Jumping up the neck

Will you share exercises to fix this? Rider is a middle aged re-rider. She has a great leg, nice seat and hands but she leaps up the neck upon take-off.

Grids without stirrups or hands helps. Planting her hands helps, but when the heights go up, she makes a play for her poor horse’s ears.

Lots of bounce exercises and also having the rider ride into the jump in the two point.

Try a grab strap, or braid some coloured yarn into the mane right where she should be releasing. I do this for my students who struggle with lying on the neck and jumping ahead. For a grab strap, I use an old stirrup leather and put coloured tape on it as a visual aid.

Then, as they approach the fence I have them think about sitting up and back. I generally am saying “shoulders up” and “sit back” right up until takeoff. We work on getting a very solid forward/light seat with core engaged and weight in the heels. Then all they do is keep hips back and press into the crest.

This also helps cure the “floating” crest release and shows them how to really press into the actual crest of the neck for support. Much easier to move to an auto-release when they are ready.

Tell her to pretend there is a giant knife sticking up out of the withers. Sounds silly but it fixed me, lol.

Does her saddle fit her? Can she canter a figure 8 with a simple change without stirrups?

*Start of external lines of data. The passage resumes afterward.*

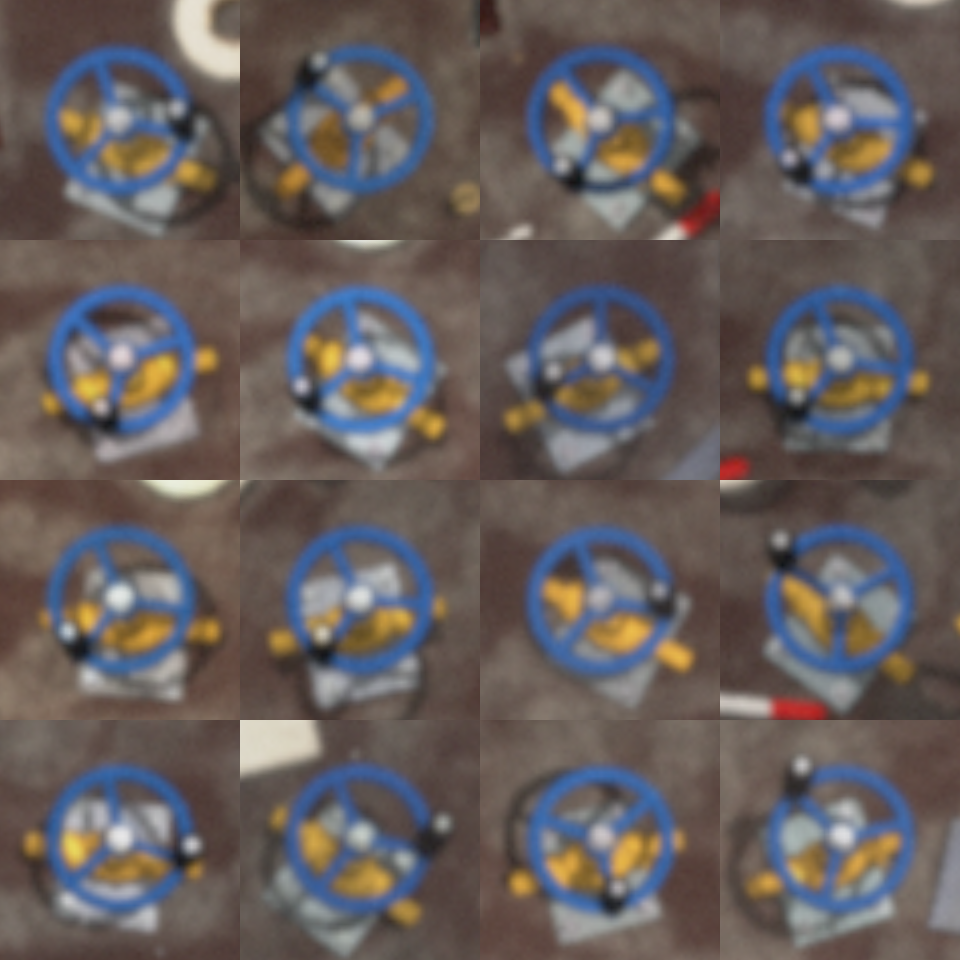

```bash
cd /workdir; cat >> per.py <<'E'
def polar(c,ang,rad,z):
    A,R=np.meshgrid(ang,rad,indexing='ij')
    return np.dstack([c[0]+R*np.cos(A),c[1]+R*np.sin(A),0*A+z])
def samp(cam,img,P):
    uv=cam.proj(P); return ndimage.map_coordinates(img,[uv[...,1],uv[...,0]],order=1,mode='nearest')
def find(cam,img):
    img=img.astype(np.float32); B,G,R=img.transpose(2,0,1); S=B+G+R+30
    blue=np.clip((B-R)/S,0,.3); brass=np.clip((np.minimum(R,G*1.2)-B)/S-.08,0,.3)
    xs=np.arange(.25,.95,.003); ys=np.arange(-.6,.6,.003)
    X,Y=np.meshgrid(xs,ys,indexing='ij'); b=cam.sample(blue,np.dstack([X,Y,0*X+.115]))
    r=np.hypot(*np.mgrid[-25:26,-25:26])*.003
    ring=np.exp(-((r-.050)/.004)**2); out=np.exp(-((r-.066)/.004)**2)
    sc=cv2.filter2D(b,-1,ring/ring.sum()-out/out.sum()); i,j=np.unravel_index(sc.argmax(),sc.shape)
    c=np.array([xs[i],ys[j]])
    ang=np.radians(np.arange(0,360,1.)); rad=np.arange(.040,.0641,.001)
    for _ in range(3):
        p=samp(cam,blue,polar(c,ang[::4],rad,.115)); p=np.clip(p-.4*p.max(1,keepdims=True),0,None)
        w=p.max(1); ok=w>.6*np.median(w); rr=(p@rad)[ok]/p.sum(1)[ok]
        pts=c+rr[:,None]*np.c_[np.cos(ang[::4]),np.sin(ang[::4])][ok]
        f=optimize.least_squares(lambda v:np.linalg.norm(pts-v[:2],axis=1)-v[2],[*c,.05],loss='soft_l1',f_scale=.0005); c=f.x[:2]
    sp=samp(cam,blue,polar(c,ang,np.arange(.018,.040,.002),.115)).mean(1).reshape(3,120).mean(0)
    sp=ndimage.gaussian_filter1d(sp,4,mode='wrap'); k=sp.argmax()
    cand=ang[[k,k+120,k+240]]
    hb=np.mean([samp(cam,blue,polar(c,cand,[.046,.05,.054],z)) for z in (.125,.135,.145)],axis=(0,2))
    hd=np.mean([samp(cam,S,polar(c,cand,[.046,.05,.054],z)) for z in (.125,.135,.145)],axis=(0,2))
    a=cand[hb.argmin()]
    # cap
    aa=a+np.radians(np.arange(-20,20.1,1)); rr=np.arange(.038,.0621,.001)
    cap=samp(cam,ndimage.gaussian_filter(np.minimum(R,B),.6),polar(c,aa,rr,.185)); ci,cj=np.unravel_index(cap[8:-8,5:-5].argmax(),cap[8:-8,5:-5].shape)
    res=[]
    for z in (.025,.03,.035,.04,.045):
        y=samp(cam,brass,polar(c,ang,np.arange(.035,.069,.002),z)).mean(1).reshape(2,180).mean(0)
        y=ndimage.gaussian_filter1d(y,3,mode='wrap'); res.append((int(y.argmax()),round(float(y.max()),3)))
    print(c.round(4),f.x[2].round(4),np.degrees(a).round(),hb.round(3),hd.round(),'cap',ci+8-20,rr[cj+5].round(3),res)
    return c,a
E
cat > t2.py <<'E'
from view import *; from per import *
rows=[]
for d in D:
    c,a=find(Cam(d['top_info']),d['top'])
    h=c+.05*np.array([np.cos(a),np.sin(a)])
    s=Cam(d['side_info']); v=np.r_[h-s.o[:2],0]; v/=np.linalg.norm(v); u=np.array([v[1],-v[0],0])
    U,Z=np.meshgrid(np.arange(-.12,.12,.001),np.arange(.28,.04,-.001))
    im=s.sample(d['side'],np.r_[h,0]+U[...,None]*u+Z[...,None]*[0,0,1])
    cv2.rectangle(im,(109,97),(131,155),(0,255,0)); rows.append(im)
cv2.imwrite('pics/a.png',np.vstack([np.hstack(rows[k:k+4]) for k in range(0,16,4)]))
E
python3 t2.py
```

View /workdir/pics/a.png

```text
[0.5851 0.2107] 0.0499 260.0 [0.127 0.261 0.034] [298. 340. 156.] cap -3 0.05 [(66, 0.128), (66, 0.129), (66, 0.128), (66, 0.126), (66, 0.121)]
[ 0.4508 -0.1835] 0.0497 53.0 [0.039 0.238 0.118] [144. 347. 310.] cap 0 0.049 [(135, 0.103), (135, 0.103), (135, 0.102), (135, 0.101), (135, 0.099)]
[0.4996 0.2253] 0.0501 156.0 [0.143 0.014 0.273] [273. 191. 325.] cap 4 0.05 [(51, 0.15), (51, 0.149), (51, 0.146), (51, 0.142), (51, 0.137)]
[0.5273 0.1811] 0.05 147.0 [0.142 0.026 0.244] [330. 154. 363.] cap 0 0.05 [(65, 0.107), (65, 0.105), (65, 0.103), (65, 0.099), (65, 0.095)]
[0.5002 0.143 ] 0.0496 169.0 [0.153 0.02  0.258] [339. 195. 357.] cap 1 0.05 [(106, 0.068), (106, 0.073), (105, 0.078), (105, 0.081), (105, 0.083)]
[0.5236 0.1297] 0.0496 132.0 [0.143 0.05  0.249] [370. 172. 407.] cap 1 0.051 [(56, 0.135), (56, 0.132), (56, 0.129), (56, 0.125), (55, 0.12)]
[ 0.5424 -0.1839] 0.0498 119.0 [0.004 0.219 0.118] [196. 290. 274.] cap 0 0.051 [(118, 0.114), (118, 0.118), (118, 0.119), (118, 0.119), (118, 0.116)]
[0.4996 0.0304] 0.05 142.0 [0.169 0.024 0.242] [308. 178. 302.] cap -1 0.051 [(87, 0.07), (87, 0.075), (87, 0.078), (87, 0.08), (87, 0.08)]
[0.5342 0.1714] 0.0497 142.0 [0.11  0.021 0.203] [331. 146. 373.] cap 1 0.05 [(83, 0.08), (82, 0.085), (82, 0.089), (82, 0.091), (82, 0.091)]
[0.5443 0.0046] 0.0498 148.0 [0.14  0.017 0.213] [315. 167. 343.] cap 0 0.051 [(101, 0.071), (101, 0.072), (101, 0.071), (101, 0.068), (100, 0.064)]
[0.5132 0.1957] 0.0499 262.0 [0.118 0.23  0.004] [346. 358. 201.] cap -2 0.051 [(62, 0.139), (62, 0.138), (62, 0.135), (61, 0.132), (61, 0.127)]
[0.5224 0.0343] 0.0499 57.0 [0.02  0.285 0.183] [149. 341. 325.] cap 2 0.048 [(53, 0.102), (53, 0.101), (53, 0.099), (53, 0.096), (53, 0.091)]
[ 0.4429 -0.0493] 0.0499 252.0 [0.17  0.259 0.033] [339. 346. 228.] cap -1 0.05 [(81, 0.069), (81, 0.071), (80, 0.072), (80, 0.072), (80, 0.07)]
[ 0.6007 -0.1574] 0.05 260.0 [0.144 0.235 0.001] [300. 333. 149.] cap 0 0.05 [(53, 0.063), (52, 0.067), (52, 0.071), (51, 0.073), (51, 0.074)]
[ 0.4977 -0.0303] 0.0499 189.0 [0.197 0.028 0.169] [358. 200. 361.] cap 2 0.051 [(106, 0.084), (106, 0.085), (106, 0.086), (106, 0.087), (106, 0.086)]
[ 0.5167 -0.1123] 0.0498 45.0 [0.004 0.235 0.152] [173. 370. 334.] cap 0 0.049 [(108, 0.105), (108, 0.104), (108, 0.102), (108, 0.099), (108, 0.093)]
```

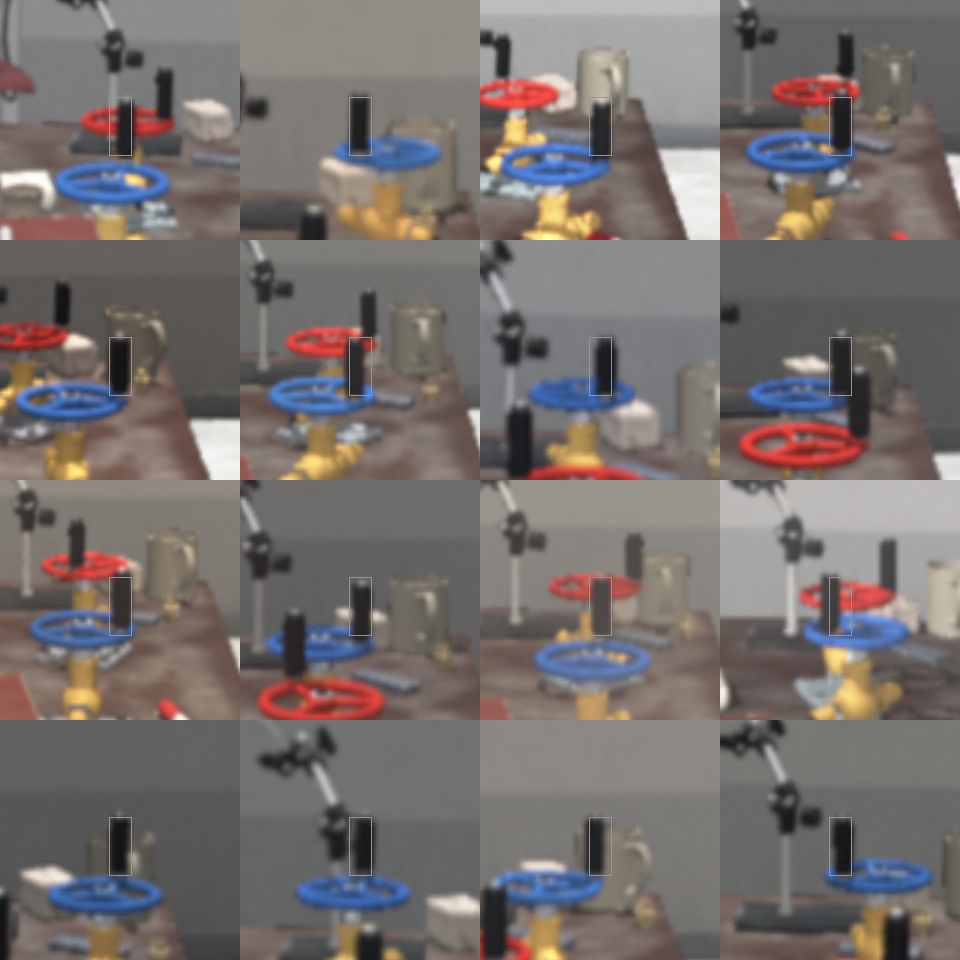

I am still working on correcting my tendency to jump ahead. What has helped me has been fixing saddle fit, strengthening my leg at the canter without stirrups, and concentrating on “hips back” at two point rather than hands forward.

Yep, saying “Hips back” cured me! I must think it every time, but it worked better than anything else I’ve tried.

Does anyone have any good off horse exercises for strengthening your base? I’m doing the same thing as the OP (after more than a decade of not jumping) and would love to get stronger!

Point out to her that intentionally sending her hips backwards results in her hands going forward. If she thinks of the release of being the after affect of the hips going back, it might change her mindset.

Maybe try the driving rein?

Hands out to the side of the horses neck like you are pushing a wheel barrow. My coach loves the driving rein, and really so do I. It forces the rider to use their leg to keep them from tipping forward, since you can’t use your hands to balance on the horses neck. Since she can’t lean on the horses neck, she may stay in the center of her saddle.

If she only does this as the fence gets bigger, it could be nerves or anxiety over the size of the fence. Perhaps work on ways of calming and focusing and not worrying over fence size?

Well as a middle aged re-rider who was used to jumping much bigger jumps when I was younger than I am now I think I was still releasing like the jump was 4’6". Somehow I got in the habit of releasing with my shoulder instead of my hand. What works for me is two point and don’t move my body. I keep my reins shorter than I naturally want and keep my hands out in front of me so really no release is necessary. Stay still! Suddenly the jumps feel small when you aren’t jumping them for your horses. ??

I cut myself slack when the jump is bigger and I’m jumping it the first time as I’ll likely revert but the I can go back to staying still.

I’m with the think “hips back” group. Denny Emerson had an interesting write-up on this somewhere recently (maybe Facebook?)

She doesn’t have a functionally great leg if shes jumping ahead. That’s usually a sign the base is weak and her weight not truly going down thru the glutes and hamstrings to the heel. Some riders manage a quiet lower leg and deep heel without really getting the weight distribution right. To the less educated eye it looks good but it’s fundamentally weak and will get them a nasty bite in the rear as the fences go up and they have a bad spot or stumble as low as 3’.

Learning to keep butt close to the tack and shoulder back until the horse closes the hip angle is hard for riders and, unfotunately, seems too sophisticated for some trainers to teach as they don’t seem to grasp the concept. Pretty is as pretty does and if pretty is not fundamentally correct and therefore strong and 100% in control? It’s not so pretty and can quickly get downright ugly.

Nothing personal intended. Just a general observation about the average level of coaching from those who lack basic understanding of fundamentals, let alone the ability to teach them to many clients who lack correct fundamentals.

OMG, I sound like GM…

small grids, working up to no reins and no stirrups.

I agree with findeight, if the issue occurs/gets worse as the fences get larger, her base of support simply isn’t strong enough for the fence height. She needs to strength her position - grids with no reins and no stirrups, lots of no stirrup two-point and transitions, etc.
For those that tend to do it out of anxiety or inexperience, I’ll take them back to small X’s and trot them in half seat, without changing their position at all over the fence. Then up to 2’ approaching in a tall 2-point without changing their position at all over the fence. The point is teaching them to wait, that they don’t need to jump for the horse, just stay with it.